My first instinct is to refute her, but shutting down someone else’s feelings doesn’t make them go away.

“I don’t remember it that way,” I say instead.

She hums wistfully. “You were always too lost in your own world to pay much attention, trying to hatch a plan to get yourself out of the hellhole we’d found ourselves in. Had you opened your eyes and looked around, you would have seen that the world wanted you. They put up with me so they could get close to you, but you never let anyone get too close. I should have warned them they were wasting their time.”

“You never said anything…”

“Because what would have changed? You would have only felt bad for me, and the absolute last thing I need in life is another person’s pity.”

“Well, still…you must have resented me for it.”

“Obviously I still do. It’s why it felt so good when Barrett flirted with me. I wanted it to be real. I wanted him to want me more than he wanted you, but then I saw you with Nicholas and realized, yet again, I’m second best. The consolation prize.”

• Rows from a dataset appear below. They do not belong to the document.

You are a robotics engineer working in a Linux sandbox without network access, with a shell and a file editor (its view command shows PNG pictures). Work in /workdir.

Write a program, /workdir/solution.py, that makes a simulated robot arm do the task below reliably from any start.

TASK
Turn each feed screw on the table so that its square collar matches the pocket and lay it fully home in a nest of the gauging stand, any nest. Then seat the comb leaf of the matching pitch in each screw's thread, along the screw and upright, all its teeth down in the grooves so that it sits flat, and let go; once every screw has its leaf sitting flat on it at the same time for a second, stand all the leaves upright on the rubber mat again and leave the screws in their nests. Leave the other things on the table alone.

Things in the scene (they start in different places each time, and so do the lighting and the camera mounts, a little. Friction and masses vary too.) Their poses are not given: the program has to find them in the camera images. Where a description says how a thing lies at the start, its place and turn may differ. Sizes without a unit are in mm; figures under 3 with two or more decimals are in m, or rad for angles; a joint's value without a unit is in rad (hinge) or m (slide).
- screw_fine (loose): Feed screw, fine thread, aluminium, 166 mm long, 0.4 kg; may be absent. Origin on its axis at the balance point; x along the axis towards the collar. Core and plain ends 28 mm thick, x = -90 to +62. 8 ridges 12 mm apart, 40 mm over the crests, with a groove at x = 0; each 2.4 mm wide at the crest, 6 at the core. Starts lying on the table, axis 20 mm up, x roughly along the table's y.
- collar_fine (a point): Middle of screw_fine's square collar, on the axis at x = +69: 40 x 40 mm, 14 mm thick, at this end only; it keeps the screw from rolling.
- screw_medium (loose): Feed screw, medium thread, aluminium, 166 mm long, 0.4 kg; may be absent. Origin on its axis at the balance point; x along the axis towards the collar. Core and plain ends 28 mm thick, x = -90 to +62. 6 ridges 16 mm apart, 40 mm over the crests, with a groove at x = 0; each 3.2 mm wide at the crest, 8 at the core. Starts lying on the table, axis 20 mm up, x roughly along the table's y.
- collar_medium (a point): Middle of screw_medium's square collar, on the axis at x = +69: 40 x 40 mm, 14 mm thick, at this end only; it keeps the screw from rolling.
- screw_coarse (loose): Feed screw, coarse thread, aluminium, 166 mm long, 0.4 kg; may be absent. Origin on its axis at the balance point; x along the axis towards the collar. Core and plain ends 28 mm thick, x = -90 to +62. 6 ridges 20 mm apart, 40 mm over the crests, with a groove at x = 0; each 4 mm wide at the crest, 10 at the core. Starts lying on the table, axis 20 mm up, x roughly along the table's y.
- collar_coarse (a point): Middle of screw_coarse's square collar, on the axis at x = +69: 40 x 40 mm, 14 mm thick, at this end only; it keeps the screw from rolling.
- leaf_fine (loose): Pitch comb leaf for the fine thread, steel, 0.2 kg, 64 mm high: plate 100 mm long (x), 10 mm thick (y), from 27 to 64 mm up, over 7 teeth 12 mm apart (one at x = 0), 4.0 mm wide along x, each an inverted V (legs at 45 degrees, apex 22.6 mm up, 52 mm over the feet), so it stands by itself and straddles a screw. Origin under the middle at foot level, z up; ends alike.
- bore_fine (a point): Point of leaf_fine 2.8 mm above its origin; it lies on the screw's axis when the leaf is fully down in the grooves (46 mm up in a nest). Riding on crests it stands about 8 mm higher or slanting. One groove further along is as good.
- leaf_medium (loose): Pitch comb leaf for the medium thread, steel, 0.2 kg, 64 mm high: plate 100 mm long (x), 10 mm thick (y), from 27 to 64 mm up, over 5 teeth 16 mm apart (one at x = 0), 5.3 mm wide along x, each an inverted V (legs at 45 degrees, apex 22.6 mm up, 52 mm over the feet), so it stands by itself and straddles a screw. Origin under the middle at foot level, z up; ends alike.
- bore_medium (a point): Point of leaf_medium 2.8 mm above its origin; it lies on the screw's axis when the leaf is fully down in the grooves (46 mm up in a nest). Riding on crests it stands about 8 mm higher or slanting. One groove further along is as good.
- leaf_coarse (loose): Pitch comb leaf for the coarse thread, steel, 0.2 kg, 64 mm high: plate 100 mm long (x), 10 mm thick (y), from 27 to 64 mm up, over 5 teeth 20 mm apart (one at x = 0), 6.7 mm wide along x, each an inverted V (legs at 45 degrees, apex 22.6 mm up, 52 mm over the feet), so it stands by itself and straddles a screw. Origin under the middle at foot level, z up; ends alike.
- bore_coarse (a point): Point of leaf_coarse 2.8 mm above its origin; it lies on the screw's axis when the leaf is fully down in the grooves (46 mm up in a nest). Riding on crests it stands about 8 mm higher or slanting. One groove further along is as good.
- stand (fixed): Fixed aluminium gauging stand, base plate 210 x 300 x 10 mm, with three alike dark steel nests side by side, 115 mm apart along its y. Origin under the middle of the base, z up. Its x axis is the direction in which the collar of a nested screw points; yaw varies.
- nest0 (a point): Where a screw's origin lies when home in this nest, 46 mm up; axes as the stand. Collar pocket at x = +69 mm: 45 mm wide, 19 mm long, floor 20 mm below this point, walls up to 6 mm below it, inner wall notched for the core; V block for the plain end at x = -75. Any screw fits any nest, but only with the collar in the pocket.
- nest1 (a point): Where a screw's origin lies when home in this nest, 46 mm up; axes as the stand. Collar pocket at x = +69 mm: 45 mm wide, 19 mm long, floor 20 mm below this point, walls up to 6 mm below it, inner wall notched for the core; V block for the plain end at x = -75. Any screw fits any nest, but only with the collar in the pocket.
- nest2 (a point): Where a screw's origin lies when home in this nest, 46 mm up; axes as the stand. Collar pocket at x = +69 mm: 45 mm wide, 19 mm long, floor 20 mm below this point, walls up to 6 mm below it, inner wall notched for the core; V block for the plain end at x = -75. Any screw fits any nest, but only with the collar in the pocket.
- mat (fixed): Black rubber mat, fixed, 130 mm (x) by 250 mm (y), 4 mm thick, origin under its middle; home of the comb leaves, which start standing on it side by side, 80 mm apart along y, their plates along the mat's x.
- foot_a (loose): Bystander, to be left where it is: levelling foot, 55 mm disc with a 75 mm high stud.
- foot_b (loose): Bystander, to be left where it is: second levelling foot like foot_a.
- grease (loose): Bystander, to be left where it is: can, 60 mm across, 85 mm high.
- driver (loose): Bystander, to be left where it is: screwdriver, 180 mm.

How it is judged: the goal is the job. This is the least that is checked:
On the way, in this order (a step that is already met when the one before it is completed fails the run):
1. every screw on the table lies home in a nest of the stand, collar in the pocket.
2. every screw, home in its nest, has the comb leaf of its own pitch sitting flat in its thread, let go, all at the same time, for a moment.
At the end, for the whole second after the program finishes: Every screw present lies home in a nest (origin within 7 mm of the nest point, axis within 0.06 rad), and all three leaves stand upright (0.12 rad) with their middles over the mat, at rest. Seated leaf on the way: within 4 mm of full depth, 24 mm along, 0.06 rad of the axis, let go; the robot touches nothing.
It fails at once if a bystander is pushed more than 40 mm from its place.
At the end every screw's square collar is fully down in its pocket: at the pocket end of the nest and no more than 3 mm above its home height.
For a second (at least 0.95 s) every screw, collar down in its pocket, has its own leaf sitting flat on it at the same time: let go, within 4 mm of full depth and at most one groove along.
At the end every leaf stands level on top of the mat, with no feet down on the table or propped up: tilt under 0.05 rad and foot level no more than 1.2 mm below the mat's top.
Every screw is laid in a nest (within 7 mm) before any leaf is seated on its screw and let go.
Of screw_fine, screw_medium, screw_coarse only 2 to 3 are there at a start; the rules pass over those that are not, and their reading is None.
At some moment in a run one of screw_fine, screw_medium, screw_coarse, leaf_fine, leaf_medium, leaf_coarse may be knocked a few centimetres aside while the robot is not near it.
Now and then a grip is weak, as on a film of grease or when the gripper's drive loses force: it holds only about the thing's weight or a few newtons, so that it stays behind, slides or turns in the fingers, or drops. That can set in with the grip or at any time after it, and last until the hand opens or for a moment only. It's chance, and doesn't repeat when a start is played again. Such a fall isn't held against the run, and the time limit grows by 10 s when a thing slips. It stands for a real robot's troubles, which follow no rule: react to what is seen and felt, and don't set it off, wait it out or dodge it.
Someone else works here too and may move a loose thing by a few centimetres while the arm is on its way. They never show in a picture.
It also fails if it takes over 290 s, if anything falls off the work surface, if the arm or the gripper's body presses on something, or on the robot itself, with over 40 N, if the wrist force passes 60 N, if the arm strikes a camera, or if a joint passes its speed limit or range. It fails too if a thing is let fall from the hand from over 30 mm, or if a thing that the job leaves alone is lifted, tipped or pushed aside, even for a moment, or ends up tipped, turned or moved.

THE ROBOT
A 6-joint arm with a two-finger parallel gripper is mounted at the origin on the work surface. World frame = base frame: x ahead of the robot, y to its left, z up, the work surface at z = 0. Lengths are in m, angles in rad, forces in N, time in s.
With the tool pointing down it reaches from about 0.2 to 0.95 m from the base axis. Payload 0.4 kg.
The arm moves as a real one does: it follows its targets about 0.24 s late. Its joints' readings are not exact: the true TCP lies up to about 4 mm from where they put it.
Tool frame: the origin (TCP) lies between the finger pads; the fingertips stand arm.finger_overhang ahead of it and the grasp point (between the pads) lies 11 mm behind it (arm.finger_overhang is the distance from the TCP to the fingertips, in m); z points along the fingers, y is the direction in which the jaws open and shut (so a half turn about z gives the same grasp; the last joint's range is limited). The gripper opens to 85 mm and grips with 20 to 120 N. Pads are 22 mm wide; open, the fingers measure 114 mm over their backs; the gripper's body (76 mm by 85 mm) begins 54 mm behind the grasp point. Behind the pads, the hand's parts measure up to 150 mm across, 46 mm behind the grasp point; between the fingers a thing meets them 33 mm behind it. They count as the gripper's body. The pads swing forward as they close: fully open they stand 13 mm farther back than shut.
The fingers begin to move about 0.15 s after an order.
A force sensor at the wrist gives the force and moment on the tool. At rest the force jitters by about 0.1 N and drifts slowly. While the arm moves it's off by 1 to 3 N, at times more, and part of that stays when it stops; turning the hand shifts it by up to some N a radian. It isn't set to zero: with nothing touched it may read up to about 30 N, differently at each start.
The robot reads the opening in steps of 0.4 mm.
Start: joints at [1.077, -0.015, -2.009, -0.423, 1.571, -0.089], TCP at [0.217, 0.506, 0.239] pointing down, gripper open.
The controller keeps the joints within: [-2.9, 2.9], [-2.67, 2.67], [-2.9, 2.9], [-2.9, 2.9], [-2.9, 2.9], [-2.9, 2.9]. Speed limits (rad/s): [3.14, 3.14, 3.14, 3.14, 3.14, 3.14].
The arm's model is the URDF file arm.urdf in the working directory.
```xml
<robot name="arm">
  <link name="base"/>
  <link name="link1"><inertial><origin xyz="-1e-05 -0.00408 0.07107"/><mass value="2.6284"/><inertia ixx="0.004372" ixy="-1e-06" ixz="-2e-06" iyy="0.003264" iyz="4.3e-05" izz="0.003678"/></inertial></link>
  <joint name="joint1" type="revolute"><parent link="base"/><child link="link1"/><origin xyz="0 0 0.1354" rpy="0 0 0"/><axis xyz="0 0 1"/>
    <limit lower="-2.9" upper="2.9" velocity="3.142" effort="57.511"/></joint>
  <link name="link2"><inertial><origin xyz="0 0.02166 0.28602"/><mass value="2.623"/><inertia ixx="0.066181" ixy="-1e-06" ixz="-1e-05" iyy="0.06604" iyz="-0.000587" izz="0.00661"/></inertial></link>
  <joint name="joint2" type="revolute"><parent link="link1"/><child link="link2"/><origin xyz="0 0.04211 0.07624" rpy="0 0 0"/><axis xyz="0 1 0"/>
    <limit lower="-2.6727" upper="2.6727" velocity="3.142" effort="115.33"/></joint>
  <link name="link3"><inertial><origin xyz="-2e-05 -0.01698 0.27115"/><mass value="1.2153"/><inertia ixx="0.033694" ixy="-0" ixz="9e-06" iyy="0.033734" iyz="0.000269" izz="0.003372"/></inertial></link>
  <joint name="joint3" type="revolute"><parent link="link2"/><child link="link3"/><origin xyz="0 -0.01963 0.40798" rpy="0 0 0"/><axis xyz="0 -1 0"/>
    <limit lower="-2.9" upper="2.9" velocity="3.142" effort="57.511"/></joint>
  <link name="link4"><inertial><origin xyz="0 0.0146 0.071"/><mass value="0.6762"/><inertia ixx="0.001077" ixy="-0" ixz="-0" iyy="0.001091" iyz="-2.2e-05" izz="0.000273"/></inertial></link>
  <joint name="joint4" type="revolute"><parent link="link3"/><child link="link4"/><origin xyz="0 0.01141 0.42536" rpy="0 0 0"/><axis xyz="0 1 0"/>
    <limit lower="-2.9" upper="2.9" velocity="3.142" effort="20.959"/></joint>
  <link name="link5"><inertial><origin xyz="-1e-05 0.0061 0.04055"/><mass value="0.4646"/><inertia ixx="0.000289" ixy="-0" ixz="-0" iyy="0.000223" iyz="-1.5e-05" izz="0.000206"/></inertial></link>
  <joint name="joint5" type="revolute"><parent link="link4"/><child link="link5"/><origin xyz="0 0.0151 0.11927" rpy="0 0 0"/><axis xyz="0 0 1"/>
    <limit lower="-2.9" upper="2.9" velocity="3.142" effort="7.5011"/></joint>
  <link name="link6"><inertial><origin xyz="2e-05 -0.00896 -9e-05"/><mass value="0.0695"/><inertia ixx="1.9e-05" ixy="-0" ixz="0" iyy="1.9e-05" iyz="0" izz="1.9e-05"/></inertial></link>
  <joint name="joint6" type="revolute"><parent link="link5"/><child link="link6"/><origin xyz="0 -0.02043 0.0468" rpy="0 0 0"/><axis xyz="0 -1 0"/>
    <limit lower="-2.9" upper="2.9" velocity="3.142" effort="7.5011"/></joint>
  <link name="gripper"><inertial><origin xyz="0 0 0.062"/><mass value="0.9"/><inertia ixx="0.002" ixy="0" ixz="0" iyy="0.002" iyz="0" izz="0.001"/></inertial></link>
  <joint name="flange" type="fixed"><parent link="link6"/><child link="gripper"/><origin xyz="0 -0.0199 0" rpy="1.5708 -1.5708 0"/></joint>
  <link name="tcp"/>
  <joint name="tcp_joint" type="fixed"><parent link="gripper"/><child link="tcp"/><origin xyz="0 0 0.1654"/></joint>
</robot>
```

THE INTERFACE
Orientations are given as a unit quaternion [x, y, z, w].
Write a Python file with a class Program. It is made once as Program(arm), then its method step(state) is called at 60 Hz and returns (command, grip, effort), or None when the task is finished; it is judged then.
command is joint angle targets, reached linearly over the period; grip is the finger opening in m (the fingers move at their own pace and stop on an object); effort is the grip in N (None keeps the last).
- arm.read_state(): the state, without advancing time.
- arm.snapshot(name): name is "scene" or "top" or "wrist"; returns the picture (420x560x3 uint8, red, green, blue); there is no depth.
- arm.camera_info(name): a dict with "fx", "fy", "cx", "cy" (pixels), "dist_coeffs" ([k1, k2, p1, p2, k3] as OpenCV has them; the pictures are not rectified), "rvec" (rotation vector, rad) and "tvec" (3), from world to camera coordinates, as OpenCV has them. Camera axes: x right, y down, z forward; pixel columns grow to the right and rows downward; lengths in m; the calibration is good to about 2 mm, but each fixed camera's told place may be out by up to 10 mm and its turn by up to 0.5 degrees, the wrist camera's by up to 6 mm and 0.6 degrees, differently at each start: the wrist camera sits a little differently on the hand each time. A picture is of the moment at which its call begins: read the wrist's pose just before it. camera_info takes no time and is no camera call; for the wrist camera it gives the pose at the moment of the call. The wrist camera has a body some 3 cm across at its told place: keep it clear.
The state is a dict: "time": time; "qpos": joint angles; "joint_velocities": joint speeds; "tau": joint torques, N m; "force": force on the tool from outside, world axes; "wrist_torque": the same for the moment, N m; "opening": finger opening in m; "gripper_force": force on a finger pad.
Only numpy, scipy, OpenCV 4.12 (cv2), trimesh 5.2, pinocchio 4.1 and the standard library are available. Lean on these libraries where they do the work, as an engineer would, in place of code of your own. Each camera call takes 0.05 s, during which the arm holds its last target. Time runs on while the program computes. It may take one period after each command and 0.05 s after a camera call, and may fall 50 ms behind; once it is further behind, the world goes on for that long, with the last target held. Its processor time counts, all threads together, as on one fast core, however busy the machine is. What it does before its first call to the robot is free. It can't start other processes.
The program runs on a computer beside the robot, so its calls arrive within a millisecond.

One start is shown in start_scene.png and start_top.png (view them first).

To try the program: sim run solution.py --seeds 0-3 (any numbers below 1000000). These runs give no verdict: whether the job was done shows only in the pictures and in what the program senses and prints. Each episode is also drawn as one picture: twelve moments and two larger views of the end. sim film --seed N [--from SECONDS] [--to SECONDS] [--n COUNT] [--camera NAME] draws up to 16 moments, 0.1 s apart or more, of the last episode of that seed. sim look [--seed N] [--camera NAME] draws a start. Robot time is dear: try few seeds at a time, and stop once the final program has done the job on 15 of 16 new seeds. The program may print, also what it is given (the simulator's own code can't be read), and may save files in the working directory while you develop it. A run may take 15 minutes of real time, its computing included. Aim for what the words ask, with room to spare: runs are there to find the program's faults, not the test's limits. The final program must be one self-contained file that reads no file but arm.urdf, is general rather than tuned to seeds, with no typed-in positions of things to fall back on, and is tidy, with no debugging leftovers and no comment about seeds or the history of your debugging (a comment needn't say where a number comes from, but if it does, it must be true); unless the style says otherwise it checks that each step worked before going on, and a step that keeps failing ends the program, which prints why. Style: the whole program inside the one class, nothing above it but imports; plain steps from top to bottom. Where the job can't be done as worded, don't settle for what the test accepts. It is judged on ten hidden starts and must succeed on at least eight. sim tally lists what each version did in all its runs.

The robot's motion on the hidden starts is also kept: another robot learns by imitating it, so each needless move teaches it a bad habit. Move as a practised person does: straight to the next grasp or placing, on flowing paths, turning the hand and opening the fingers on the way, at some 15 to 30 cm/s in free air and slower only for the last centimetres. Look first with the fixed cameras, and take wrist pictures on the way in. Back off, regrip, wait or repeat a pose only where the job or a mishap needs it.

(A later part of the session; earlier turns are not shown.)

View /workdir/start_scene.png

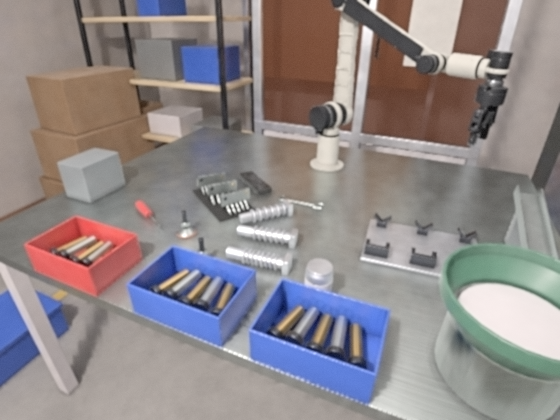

My heart breaks for her. “Ariana—”

“I just said I don’t want your pity, Maren, so if you’re about to launch into some apology about how you didn’t realize you were the pretty one or the sweet one or the one who never broke the rules, I don’t really want to hear it.”

“Then what do you want from me?”

She shakes her head and looks out toward the ocean. “I don’t even know anymore. I thought maybe now things would be different. I had good intentions coming here and I meant what I said about us being roommates again, but it’s probably for the best that we just stay away from each other.”